7. Point No. 2 : The second ground on which the surety-appellant relies, is not acceptable. He has quoted N. Pakkaran v. Pathumma Umma, AIR 1930 Mad 541. But there the decree was nassed by the appellate Court. As far as the trial Court was concerned, the suit was dismissed by a decree. In the later Madras case Jali Basappa v. Heerada Rudrappa, AIR 1939 Mad 167, the effect of dismissal of the suit on an attachment before judgment under Order 38 Rule 5 C. P. C., was considered. But it is not clear whether it was a dismissal in the proper sense by a decree, or a dismissal in default. So that ruling is not of any assistance. In the Nagpur case, Pannalal v.

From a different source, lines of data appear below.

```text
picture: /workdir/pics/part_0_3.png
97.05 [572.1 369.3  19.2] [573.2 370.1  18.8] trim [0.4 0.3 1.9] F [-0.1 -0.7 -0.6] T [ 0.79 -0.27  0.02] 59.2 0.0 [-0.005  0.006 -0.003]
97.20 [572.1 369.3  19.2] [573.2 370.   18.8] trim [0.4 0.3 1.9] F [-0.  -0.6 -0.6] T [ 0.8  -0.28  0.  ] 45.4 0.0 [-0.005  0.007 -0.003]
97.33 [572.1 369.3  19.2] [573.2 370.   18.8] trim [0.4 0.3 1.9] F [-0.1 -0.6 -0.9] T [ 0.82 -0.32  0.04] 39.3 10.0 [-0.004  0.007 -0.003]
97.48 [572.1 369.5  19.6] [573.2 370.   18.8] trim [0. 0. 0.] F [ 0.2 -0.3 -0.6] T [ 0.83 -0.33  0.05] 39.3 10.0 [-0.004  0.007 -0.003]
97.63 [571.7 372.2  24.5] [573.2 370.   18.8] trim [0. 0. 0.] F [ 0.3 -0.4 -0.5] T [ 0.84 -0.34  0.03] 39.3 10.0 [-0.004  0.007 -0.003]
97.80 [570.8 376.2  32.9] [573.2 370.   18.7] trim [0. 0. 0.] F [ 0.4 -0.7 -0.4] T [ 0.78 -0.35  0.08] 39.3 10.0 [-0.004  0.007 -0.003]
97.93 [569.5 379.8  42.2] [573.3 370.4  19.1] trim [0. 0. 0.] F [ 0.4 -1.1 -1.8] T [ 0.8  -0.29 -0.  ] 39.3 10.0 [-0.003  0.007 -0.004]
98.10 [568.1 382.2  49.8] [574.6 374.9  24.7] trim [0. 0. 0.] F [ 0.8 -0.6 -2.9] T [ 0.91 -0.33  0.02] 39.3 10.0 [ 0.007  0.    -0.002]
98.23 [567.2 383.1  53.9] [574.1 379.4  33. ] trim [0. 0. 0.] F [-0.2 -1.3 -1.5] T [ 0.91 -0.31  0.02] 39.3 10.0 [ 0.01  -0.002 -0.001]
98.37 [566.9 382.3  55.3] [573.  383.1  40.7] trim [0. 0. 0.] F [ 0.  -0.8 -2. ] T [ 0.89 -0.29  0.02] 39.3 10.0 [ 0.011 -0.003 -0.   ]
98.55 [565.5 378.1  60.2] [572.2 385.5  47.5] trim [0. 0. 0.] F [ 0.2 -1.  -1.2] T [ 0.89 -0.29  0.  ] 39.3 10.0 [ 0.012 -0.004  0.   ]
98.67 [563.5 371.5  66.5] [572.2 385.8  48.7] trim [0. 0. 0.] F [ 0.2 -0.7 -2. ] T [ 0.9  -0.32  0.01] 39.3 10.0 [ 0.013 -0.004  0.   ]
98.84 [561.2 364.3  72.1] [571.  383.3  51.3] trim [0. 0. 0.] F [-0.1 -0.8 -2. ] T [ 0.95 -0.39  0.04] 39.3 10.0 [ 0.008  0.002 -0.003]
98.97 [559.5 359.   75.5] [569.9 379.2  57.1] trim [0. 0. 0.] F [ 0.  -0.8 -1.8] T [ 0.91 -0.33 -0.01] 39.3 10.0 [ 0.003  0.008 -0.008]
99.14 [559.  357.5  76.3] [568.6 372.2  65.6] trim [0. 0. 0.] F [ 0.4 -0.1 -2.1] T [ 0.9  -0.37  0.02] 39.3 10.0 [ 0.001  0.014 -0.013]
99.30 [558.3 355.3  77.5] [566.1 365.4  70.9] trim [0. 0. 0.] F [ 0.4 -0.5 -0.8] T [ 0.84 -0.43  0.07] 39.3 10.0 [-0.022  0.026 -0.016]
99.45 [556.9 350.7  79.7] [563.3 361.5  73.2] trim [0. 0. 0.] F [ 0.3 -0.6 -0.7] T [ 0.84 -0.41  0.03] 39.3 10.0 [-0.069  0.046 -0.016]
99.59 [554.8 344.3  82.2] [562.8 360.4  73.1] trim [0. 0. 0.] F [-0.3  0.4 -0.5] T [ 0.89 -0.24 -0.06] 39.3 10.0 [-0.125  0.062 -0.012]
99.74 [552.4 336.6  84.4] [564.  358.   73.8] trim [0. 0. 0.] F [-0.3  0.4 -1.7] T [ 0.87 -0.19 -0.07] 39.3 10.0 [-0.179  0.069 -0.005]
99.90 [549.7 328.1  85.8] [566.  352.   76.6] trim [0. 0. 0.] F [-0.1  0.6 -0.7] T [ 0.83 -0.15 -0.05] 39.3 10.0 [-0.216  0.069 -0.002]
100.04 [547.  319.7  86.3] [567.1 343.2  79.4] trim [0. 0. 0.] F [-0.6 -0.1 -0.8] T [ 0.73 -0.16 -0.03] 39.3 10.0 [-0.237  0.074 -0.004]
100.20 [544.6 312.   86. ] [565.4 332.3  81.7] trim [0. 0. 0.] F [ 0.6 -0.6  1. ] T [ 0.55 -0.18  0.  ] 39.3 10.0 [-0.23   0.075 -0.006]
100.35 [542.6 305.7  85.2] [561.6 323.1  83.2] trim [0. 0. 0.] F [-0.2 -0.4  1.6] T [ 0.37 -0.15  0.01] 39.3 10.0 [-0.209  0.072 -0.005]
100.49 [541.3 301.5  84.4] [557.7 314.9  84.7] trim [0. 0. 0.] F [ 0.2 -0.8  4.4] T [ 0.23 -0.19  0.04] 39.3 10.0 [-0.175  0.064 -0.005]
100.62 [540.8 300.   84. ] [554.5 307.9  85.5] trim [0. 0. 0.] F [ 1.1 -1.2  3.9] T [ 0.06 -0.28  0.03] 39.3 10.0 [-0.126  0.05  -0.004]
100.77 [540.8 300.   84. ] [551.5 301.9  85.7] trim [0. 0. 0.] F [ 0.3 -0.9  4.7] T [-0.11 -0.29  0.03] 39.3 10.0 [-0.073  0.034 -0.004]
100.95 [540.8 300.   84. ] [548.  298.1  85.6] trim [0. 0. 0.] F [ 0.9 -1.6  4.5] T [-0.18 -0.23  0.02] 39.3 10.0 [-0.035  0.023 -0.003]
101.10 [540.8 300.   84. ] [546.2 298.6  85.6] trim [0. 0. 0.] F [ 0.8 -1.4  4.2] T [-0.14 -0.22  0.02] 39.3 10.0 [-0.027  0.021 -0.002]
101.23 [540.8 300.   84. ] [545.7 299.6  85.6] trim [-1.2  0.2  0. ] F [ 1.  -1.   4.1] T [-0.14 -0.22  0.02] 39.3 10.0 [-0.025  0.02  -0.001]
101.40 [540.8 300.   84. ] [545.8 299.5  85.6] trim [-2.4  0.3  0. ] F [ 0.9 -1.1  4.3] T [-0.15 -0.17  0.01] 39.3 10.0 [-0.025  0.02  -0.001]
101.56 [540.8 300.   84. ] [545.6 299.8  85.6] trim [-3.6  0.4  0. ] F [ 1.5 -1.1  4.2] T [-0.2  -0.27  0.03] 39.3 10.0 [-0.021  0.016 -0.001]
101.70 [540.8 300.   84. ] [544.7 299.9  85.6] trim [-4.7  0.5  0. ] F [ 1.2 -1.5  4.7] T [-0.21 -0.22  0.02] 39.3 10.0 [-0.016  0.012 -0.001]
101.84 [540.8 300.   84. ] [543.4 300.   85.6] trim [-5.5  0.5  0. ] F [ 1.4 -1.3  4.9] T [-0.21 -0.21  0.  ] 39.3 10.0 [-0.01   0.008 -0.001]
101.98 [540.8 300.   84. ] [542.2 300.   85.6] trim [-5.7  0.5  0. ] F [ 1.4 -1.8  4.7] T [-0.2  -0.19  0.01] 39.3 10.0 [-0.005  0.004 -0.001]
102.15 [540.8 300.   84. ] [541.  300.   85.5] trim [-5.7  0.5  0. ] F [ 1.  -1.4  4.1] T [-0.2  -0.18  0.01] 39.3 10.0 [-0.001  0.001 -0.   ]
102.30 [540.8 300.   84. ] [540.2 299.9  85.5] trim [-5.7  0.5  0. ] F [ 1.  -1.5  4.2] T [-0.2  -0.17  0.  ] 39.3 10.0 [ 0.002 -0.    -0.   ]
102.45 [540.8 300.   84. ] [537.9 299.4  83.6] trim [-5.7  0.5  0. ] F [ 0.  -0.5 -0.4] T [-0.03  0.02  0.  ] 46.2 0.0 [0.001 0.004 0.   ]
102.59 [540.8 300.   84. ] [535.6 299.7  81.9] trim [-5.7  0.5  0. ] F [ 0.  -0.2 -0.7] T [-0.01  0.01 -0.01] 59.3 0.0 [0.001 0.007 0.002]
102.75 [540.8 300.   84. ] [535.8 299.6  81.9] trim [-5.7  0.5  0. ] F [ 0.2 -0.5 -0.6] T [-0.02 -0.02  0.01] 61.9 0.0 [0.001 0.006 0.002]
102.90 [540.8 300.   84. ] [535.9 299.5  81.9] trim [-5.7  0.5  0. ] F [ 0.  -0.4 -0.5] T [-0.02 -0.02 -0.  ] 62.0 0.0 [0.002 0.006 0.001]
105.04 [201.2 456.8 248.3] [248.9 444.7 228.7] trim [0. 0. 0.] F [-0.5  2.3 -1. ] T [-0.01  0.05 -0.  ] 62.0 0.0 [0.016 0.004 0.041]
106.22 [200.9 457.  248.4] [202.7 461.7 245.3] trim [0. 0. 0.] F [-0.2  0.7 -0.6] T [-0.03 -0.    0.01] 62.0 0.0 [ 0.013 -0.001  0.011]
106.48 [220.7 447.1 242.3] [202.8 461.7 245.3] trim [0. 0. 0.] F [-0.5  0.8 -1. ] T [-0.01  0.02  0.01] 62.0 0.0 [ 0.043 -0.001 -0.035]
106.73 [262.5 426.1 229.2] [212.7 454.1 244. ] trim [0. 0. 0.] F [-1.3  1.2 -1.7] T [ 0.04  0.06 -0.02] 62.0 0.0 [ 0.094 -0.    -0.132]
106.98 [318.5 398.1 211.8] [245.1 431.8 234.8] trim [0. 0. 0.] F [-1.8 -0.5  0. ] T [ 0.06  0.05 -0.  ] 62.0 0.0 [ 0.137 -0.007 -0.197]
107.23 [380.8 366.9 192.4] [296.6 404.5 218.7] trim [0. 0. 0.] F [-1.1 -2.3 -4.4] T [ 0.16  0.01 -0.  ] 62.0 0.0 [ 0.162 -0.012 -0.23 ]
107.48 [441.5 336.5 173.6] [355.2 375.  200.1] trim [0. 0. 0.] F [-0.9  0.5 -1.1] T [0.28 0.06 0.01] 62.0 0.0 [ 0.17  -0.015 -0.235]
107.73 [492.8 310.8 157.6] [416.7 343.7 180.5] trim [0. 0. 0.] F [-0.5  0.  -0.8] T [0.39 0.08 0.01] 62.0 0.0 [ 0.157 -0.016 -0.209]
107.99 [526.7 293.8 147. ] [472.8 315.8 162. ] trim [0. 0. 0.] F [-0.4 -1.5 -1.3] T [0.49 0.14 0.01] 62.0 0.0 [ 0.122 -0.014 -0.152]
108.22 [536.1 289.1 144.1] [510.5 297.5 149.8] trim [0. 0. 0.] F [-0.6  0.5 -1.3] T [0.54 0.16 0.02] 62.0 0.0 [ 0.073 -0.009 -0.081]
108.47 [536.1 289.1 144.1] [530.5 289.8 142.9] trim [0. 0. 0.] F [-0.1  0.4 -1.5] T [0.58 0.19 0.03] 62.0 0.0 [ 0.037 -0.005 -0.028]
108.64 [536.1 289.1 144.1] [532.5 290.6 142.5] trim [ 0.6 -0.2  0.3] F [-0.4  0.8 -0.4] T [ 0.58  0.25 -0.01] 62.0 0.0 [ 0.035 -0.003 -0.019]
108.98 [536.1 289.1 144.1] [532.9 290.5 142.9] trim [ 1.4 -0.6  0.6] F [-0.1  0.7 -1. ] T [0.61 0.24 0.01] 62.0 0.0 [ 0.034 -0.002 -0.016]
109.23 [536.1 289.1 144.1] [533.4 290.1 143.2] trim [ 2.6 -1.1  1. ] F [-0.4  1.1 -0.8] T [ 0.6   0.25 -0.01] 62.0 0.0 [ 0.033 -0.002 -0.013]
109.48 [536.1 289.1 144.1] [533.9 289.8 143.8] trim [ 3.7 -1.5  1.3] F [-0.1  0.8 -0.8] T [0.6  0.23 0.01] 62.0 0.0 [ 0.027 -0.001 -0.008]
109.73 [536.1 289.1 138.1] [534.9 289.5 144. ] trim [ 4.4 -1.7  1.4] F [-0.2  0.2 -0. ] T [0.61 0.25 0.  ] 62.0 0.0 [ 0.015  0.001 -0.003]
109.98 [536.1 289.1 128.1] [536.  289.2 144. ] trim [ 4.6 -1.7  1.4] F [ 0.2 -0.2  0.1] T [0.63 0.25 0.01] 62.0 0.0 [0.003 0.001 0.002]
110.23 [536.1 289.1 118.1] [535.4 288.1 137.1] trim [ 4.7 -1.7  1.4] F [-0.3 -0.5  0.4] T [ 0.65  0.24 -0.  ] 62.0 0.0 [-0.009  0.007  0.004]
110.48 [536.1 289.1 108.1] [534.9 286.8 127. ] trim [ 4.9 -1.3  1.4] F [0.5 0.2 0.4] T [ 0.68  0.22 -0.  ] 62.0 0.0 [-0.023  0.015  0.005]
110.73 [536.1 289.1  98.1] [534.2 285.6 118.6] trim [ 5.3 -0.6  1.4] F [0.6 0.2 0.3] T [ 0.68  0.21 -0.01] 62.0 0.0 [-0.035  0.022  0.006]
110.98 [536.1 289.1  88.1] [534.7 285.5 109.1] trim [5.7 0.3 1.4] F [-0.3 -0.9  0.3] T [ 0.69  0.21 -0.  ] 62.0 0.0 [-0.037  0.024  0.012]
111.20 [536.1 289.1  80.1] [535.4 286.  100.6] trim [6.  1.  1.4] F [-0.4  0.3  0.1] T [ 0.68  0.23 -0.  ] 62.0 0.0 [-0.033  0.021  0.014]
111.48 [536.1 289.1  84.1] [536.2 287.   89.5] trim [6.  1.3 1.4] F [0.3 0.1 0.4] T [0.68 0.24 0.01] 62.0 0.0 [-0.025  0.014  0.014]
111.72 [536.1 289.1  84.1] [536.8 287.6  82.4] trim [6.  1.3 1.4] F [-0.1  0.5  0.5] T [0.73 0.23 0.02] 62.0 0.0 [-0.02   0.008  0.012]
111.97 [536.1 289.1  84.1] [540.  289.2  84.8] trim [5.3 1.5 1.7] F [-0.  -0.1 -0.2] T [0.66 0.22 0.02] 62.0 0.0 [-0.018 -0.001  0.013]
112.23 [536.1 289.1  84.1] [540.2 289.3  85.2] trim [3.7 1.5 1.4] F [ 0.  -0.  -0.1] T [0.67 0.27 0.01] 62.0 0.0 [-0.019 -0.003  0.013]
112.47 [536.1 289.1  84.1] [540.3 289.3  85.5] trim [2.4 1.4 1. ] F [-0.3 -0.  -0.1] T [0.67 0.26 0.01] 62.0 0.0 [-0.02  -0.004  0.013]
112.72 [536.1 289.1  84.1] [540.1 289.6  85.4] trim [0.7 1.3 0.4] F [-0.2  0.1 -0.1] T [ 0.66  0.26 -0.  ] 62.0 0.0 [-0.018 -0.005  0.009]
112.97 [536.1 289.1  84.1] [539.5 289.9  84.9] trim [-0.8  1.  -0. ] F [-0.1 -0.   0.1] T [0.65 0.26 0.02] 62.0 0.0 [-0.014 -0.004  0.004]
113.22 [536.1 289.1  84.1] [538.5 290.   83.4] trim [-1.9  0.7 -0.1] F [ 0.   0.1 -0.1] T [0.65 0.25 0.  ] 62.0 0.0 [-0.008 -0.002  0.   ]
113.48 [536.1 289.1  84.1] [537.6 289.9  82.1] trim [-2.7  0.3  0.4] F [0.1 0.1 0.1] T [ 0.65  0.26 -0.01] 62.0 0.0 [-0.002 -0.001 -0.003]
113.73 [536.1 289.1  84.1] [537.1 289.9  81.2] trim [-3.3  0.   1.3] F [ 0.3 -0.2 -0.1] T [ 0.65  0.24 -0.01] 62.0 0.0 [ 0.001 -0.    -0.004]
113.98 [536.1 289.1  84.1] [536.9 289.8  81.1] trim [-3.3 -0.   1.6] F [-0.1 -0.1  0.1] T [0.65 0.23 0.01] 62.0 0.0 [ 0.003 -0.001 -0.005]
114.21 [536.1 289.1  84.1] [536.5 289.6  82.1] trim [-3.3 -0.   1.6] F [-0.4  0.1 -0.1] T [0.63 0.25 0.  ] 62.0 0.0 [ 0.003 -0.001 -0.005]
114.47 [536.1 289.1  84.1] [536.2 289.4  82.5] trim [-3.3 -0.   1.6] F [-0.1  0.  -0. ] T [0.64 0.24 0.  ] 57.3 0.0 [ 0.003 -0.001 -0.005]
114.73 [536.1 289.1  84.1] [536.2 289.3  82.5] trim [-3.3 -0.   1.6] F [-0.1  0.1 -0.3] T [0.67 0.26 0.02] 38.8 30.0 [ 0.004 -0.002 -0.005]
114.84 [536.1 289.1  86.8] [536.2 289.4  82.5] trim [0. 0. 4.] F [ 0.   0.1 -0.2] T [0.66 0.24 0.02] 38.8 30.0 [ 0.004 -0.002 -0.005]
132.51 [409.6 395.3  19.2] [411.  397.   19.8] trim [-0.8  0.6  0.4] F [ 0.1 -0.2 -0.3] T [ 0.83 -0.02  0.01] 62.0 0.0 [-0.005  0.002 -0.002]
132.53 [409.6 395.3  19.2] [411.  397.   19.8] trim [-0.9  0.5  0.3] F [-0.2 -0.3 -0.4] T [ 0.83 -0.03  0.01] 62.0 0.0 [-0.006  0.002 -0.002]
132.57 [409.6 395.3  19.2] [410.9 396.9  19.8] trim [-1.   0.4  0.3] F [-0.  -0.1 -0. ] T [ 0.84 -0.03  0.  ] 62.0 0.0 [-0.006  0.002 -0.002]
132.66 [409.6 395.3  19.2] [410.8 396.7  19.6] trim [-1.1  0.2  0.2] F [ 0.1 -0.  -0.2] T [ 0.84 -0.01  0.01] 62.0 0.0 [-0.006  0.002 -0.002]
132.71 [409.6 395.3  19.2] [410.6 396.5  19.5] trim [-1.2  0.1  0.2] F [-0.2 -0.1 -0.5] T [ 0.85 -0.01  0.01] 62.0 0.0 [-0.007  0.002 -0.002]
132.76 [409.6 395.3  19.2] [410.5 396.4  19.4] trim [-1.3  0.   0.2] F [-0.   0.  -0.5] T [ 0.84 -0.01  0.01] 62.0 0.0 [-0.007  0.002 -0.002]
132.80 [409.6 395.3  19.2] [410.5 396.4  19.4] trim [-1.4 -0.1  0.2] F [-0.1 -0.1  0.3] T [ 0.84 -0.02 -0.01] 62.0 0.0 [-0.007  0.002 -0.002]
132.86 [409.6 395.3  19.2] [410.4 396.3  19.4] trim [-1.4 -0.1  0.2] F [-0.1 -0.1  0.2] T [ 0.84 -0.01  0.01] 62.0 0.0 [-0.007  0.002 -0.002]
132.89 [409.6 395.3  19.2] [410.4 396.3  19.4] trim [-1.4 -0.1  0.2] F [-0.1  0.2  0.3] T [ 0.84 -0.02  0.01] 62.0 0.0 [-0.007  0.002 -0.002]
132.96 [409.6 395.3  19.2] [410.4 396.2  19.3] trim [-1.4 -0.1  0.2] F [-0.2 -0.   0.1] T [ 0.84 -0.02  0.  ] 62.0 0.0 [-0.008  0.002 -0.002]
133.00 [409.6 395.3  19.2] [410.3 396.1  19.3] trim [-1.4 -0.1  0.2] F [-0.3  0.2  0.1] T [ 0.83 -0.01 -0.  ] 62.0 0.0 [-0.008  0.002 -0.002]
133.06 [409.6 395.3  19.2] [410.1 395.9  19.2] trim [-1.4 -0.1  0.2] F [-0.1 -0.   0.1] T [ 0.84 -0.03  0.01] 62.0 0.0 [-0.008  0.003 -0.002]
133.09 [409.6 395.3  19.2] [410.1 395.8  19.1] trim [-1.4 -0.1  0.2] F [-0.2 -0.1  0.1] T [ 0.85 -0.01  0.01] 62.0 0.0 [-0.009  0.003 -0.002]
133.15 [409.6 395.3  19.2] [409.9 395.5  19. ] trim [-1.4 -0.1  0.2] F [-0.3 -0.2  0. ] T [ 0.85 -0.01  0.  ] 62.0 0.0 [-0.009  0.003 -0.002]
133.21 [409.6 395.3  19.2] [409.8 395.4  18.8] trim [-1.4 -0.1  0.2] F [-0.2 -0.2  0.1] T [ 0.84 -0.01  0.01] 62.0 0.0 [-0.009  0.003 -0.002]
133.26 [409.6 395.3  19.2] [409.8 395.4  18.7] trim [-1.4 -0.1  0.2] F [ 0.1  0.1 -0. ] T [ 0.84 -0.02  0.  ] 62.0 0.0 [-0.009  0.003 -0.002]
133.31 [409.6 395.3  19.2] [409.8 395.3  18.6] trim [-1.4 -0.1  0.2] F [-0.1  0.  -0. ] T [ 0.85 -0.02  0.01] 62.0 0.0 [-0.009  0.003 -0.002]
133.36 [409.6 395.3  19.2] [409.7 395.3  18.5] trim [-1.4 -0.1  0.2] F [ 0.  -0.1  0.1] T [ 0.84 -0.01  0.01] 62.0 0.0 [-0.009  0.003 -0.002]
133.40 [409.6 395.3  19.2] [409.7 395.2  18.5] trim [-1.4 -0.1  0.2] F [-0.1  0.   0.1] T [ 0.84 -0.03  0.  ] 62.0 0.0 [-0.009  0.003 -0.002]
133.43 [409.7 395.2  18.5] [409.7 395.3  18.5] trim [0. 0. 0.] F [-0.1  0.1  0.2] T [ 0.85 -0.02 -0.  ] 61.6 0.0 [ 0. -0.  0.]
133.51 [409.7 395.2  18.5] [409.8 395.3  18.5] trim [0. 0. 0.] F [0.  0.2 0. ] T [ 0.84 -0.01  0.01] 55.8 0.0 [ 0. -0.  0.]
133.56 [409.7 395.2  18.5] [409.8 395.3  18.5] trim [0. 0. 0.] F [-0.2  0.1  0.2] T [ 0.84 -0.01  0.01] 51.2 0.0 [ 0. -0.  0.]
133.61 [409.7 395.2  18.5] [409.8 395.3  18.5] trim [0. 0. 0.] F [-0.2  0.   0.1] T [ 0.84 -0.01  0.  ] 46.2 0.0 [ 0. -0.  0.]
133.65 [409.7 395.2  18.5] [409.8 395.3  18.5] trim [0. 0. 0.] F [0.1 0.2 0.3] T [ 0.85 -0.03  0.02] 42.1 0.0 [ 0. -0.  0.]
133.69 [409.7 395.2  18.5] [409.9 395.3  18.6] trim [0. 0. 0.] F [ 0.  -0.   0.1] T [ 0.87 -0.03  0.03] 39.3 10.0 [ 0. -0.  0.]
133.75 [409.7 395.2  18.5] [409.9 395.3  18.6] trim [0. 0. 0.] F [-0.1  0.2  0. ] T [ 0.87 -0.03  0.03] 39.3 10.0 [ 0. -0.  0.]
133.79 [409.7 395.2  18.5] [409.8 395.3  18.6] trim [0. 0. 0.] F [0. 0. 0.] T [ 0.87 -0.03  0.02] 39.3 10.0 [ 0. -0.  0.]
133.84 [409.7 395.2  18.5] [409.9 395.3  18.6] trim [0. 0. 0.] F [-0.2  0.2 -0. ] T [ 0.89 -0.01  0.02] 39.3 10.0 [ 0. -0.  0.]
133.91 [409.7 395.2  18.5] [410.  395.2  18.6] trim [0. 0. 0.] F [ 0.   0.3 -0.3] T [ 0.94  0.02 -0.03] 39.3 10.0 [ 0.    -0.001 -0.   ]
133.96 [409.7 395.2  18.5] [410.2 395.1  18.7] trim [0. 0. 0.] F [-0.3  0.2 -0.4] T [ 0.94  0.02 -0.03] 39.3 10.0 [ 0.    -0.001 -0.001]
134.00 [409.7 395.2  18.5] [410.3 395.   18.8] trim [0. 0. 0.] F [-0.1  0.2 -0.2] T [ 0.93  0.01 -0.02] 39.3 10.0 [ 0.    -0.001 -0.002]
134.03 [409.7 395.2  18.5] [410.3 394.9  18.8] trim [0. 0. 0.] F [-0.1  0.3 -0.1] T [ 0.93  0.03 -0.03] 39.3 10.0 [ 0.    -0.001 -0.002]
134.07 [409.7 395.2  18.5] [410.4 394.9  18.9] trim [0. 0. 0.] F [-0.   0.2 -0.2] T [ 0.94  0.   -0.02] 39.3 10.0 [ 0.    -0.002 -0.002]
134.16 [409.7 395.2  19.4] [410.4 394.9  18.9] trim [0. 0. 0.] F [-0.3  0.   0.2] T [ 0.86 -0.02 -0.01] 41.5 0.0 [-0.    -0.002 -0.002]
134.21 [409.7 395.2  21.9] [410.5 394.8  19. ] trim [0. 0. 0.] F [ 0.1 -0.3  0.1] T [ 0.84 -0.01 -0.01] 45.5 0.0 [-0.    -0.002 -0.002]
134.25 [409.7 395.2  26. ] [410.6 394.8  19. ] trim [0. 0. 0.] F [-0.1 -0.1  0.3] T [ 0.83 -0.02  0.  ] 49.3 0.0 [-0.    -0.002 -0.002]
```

Haji Abdul Karim, AIR 1941 Nag 61, it was held that a dismissal under Order 9 Rule 8 C. P. C., was not a decree and that therefore surety's liability was not terminating and he would again become liable under the bond if the suit was restored and decreed. In Karora Singh v. Babu Ram, AIR 1952 Pepsu 22, it was held that where an order dismissing the suit for default is set aside, the suit is revived as it was on the date,, of dismissal and the surety bond, which in that case was under Order 38 Rule 5 C. P. C., was also restored and the decree-holder would be entitled to enforce it. Thus there is no force in the second ground set up by the surety-appellant. He however, succeeds on the first ground because he had not undertaken to do anything beyond guaranteeing the appearance of the defendant till disposal of the suit which of course he has done.
7a. In the result, the appeal is allowed and the order of the first appellate court is set aside.
8. Costs and pleader's fees according to rules payable to appellant by the respondents.